Dong Yang, secretary-general of the China Association of Automobile Manufacturers, also said foreign-invested joint ventures should help China export 20 per cent of its annual vehicle production by 2020. China’s passenger vehicle market is the world’s largest, recording more than 18m unit sales last year.

Most foreign-invested car factories are focused exclusively on supplying soaring Chinese demand, which increased about 15 per cent in 2013. Their overseas parents, who are subject to a 50 per cent ownership ceiling, receive lucrative royalties in return for their provision of proprietary technologies.

“Foreign invested joint ventures should have their own research and development capabilities and reduce their reliance on overseas technology,” Mr Dong said. “They should not just manufacture in China and also need to turn their attention to global export markets.”
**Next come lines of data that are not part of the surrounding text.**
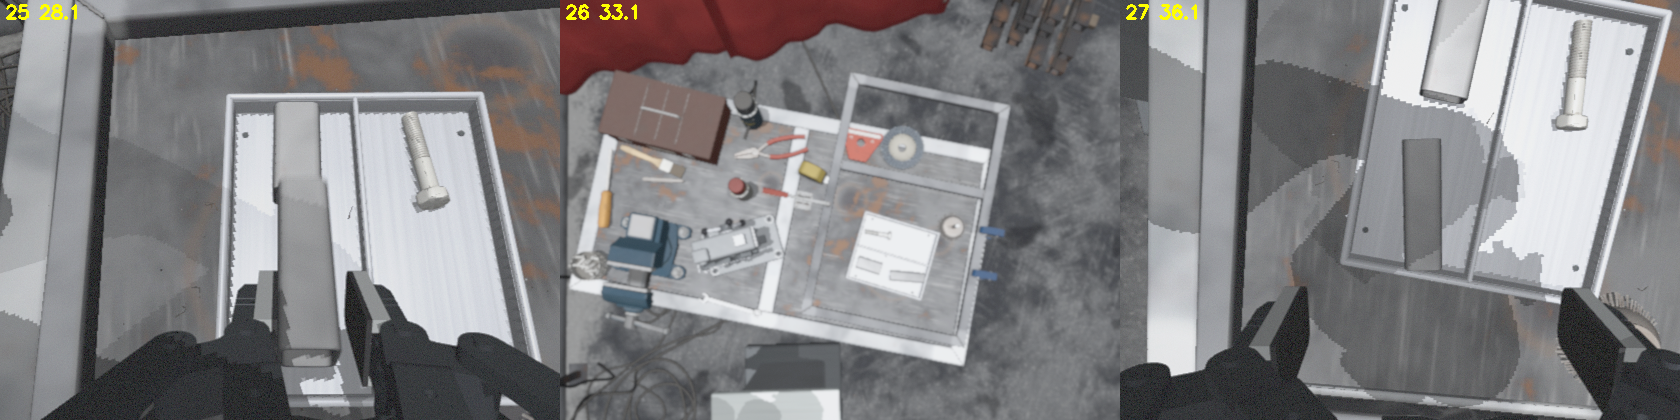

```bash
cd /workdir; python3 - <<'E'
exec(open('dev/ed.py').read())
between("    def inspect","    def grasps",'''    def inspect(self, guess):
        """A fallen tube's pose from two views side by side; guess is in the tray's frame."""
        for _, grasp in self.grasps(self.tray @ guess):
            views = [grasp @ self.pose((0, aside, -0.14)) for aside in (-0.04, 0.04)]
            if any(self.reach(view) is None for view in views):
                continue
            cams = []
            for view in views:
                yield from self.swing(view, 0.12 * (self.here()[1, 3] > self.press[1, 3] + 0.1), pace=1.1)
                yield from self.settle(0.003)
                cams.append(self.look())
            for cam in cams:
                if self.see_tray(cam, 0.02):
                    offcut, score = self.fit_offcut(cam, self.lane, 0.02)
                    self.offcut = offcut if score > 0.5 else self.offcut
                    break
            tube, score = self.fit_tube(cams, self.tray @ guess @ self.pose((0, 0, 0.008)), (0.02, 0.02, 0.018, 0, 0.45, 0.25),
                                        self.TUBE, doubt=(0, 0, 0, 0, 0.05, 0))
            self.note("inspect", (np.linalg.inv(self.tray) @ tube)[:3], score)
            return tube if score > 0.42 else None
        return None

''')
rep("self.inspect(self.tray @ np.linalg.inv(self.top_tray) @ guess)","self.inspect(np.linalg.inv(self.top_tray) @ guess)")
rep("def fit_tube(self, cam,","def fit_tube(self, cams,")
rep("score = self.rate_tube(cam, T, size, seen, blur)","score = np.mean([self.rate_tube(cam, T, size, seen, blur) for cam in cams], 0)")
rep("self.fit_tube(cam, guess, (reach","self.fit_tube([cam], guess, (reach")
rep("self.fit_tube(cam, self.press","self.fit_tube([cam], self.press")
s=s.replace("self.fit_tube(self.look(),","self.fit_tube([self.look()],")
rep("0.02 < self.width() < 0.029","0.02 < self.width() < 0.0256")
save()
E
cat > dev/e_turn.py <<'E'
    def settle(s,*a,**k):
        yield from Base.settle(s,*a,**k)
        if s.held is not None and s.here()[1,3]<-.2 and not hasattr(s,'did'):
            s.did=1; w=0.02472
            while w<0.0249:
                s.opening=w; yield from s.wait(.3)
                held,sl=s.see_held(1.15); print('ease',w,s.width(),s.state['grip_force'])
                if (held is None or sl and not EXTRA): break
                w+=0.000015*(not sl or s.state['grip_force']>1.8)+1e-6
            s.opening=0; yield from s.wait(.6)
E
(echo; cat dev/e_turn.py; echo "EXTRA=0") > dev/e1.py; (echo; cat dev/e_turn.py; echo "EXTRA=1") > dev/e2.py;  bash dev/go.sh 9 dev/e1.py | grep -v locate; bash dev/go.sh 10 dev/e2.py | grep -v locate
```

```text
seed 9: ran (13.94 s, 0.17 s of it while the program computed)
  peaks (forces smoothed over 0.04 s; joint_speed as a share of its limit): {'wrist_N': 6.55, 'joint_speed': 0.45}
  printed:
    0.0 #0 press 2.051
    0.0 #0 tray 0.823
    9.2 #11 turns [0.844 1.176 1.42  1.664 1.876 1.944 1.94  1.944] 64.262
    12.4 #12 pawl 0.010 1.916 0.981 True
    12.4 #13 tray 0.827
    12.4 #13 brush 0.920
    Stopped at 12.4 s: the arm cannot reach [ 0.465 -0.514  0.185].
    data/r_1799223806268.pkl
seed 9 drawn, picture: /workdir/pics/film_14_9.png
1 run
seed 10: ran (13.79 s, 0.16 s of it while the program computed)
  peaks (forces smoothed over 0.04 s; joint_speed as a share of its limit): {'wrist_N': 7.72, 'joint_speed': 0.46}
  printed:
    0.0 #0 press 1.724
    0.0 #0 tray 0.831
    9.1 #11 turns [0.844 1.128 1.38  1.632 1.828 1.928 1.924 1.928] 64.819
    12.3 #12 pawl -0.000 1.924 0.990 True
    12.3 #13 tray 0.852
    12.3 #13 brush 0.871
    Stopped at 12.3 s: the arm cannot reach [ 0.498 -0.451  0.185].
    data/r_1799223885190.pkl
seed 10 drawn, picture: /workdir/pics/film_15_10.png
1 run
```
Mr Dong cited GM’s joint venture with SAIC Motor as a rare partnership that had made inroads in export markets with its Chevrolet models. Last year Daimler and BAIC Motor, its partner in a Beijing Mercedes-Benz factory, also launched a new engine plant that plans to export components back to Germany.

Many of the domestic automakers represented by Mr Dong’s lobby group are in crisis as their sales and market shares plummet. First-quarter sales for Geely, the private automaker whose parent also owns Volvo Cars of Sweden, fell 37 per cent.

Conversely, foreign-invested joint ventures have enjoyed another strong start in 2014. But the domestic partners involved in these operations – typically large state-owned groups such as First Auto Works, SAIC Motor and Dongfeng – have failed to develop their own brand businesses.

Based in the central Chinese city of Wuhan, Dongfeng’s own-brand sales account for less than 10 per cent of its total passenger car sales – most of which are derived from its multiple joint ventures with foreign automakers.

In an attempt to jump-start its own development efforts, in February Dongfeng paid €800m for a 14 per cent stake in Peugeot after the French company’s alliance with GM failed to make headway. As part of the deal, Dongfeng will gain access to Peugeot technology and the two companies will target export markets in southeast Asia.

“We never really knew what GM wanted,” said one French auto executive. “With Dongfeng we know what they want. They want technology.”